The Clitheroe Kid

Another new obsession, since The Clitheroe Kid, the radio show which made half-pint-size – he was 4ft 3 – Jimmy Clitheroe famous in the fifties and sixties is being re-broadcast on BBC7, and there are some episodes hanging around in an online archive. I remember loathing them when they were first broadcast, only because there was something I thought grating about his voice at the time I first heard it.

But the shows I’ve listened to are positively surreal, because of the odd mixture of voices. There’s Clitheroe himself, who always played a schoolboy up to no good, in a distinctive and high-pitched Clitheroe accent – amazingly, he was born just outside Clitheroe in Lancashire, although it was his real name (as if I had been born Bill Sunderland); and there is his sister ‘Susan’, who, with a perfect lack of logic, has a cut-glass accent, even though his mother is from Oldham, and his grandfather is Scots. Most of the performers, including Susan’s gormless boyfriend Alfie, also Lancastrian, seem to have depended on the show for their livelihood, and to have dropped out of sight when the show ceased.

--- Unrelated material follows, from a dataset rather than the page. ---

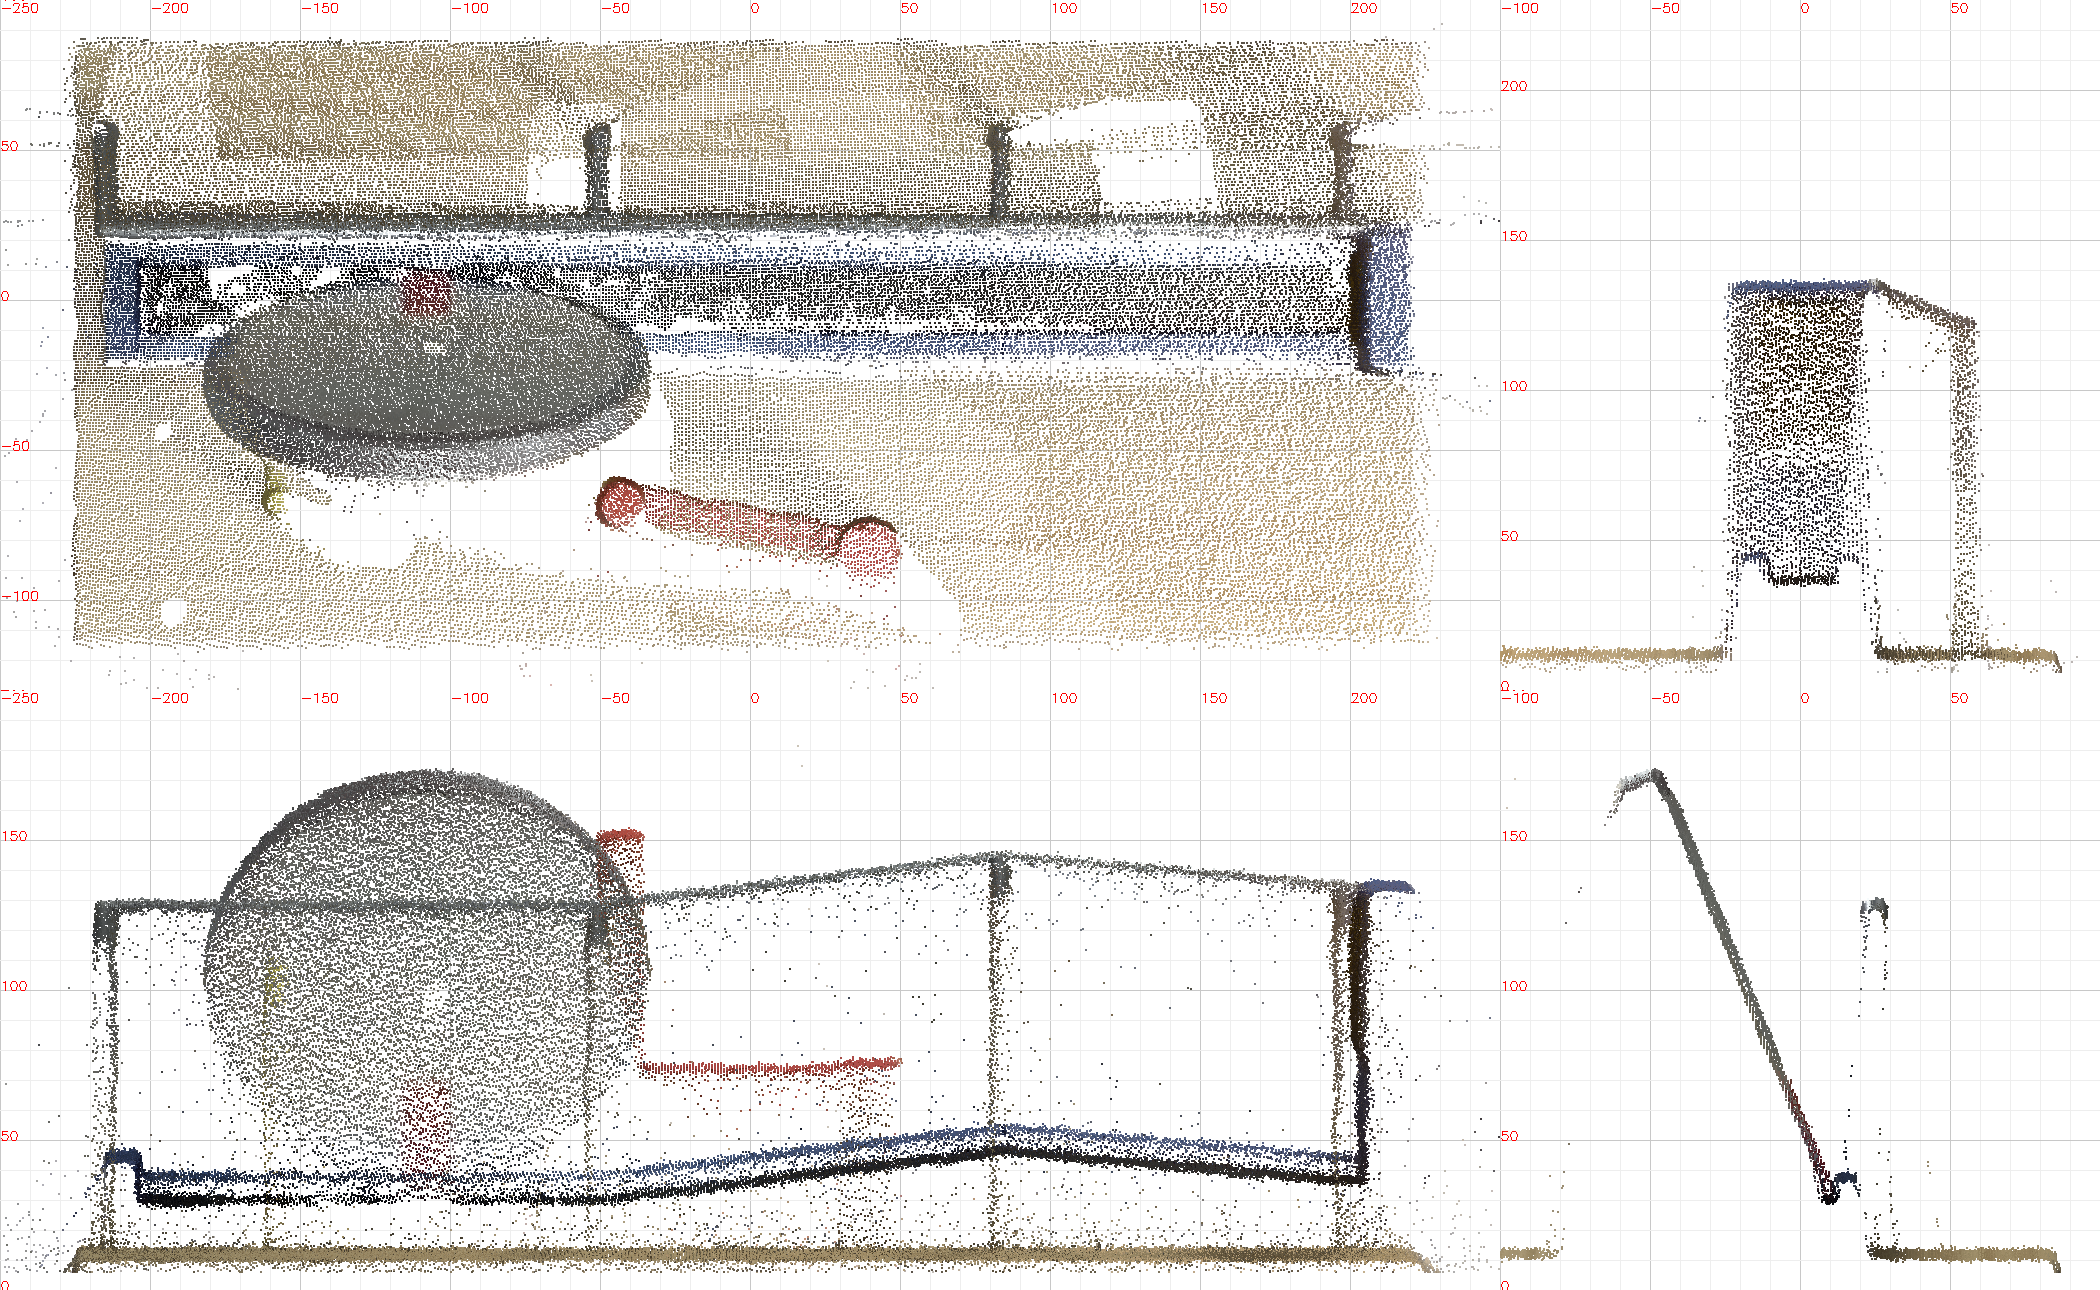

It’s sometimes said that the phrase ‘Some mothers do ‘ave em’ was popularised by a version of it used in the radio show, but I think that sound very suspect. It must go back decades and decades. In the first Coronation Street episode in 1960, Annie Walker, the landlady of ‘The Rover’s Return’ says it to Ken Barlow of Dennis Tanner, son of Elsie. While it is true that the character (the actress was called Doris Speed) at that time affected a fairlypronounced Mancunian accent, dropped for a rather posh one once the serial was well under way, I don’t think the idea was that Jimmy Clitheroe influenced her.

Clitheroe, restricted to the height of a ten-year-old boy, did what his public somehow expected – dressed as one in all public photographs. There’s a biography I’d like to read which will doubtless tell me more, but the fact that he overdosed on sleeping pills, at the age of 43, on the day of his mother’s funeral, suggests that he was caught in a tragic trap.

The radio show is a kind of cartoon version, a sort of secondary modern version of (‘Just’) William Brown. It’s interesting because there is no pretence in the show that any of the characters have any money, or even any great prospects. Shows from the same era, even Hancock, don’t come so close to the real world – the premise of Hancock seems to change all the time. He’s an unemployed star who is able to afford a secretary, and whose mates are respectively a spiv and an idiot. The whole thing hinges on Hancock’s strange persona – glum, misanthropic, caustic. By contrast, Jimmy Clitheroe plays an upbeat and innocent trickster, the lovably naughty boy, a sort of Northern Artful Dodger. But he exists, however peculiar his family’s accents, in a recognisable world, where the wrestling is on the telly, and you have to scrape a few coins together to buy sweets.

I am not 100% sure that coming over all intellectual about Jimmy Clitheroe is a good move. But there you are.